IDa setzten sich die Gesangsvereine, „Spießer“ und „Stammtischpolitisierer“ hüben wie drüben durch. Der konziliante Anton Geiß war mglw. kein großer Redner. Es gibt m.W. keine Aufnahme von ihm. Er stand auch nicht in der publizistisch ersten Reihe. Die Medien nahmen nicht ihn zur Kenntnis, sondern eher den badischen Reichstagsabgeordneten Ludwig Frank, der sich auch persönlich mit Bebel anlegte. Aber die Liberalen sprachen lieber mit dem praktischen, im Hinterzimmer agierenden Anton Geiß. „So wuchs“ an Reformkräften „zusammen, was zusammengehörte“, wie später Willy Brandt in ganz anderem Zusammenhang meinte. Es entstand von 1907 bis 1913 der „Großblock“ zwischen SPD und links- und Nationalliberalen, ab 1917 Linksliberale und SPD zusammen mit dem Zentrum „die Koalition für Frieden ohne Annektionen“ und ab 1918 dann die spätere „Weimarer Koalition“ aus SPD, Zentrum und Linksliberalen. Die SPD war dann erstmalig in der Regierung mit dabei. Die Sänger gaben auch das Programm vor: Mehr Bildung. Mehr und bessere Wohnungen. Mehr Mitbestimmung.

Wie schon erwähnt: Ein Bebel hätte diese Koalition nie geschlossen. Sänger hin oder her. Anton Geiß tat es. Mit gutem Erfolg. Geiß führte die SPD aus der Fundamental-Opposition in die Regierung. Seine Wähler waren nicht mehr Outsider, sondern willkommene Stimmbringer – und das nicht nur gesanglich. Das brachte auch die katholische Zentrumspartei Badens auf den Plan. Sie machte es genauso und so wechselten ab 1913 in Baden die Koalitionen zwischen SPD oder Zentrum mit Liberalen und Bauernpartei.

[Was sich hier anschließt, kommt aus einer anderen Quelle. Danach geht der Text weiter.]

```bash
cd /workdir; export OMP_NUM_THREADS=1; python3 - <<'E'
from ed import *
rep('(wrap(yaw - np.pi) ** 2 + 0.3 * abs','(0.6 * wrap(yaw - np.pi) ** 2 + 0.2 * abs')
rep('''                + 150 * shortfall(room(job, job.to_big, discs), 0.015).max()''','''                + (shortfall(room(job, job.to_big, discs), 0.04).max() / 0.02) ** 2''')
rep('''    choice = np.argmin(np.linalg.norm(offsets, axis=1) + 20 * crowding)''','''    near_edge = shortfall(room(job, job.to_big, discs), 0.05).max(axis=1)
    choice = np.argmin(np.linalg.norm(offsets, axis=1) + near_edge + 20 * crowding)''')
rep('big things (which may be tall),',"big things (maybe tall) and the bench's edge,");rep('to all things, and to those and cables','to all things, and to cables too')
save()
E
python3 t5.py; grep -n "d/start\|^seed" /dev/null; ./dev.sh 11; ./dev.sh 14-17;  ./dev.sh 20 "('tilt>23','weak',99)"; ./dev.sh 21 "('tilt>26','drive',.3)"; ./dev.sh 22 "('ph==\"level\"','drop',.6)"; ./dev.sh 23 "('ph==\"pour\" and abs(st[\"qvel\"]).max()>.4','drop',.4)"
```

Geiß vorbildliche Politik kam also auch denjenigen zugute, die nicht Mitglied seiner Partei waren. Er war ein Mann, der etwas aus sich gemacht hat, ohne die anderen dabei zu vergessen. Menschen, die ökonomisch bessergestellt sind, engagieren sich mehr und sehen daher mehr Chancen für sich und ihre Nachkommen. Eine Entwicklungsspirale nach oben sozusagen. Man kann sagen, ohne Geiß – und seine Gegenüber in den anderen Parteien – keine bessere Bildung und keine bessere Politik, und ohne das 1923 auch keine Lyra. So jemand muss im 75. Jahr des deutschen Grundgesetzes und der zweiten deutschen Demokratie geehrt werden. Stellvertretend für die vielen Leute, die sich damals, heute und in Zukunft für dieses Land und diese Stadt engagieren. Ingo Kuntermann P.S.: Anton Geiß „was no hero“, kein Ideal- oder Übermensch. Er war sicherlich ein Mann voller Zweifel und Fehler. Wer viel Politik macht, der hat nicht viel Zeit für Familie. Im Film „Amadeus“ wird Mozart der Ausspruch in den Mund gelegt, dass die Geschichte alter Götter und Helden „so erhaben klängen, als würden sie Marmor scheißen.“ Anton Geis Lebensgeschichte kann man das sicherlich nicht vorwerfen. Er war ein normaler Mann aus dem Volk, ein normaler Mann der Gesangsvereine. Daher die Ehrung.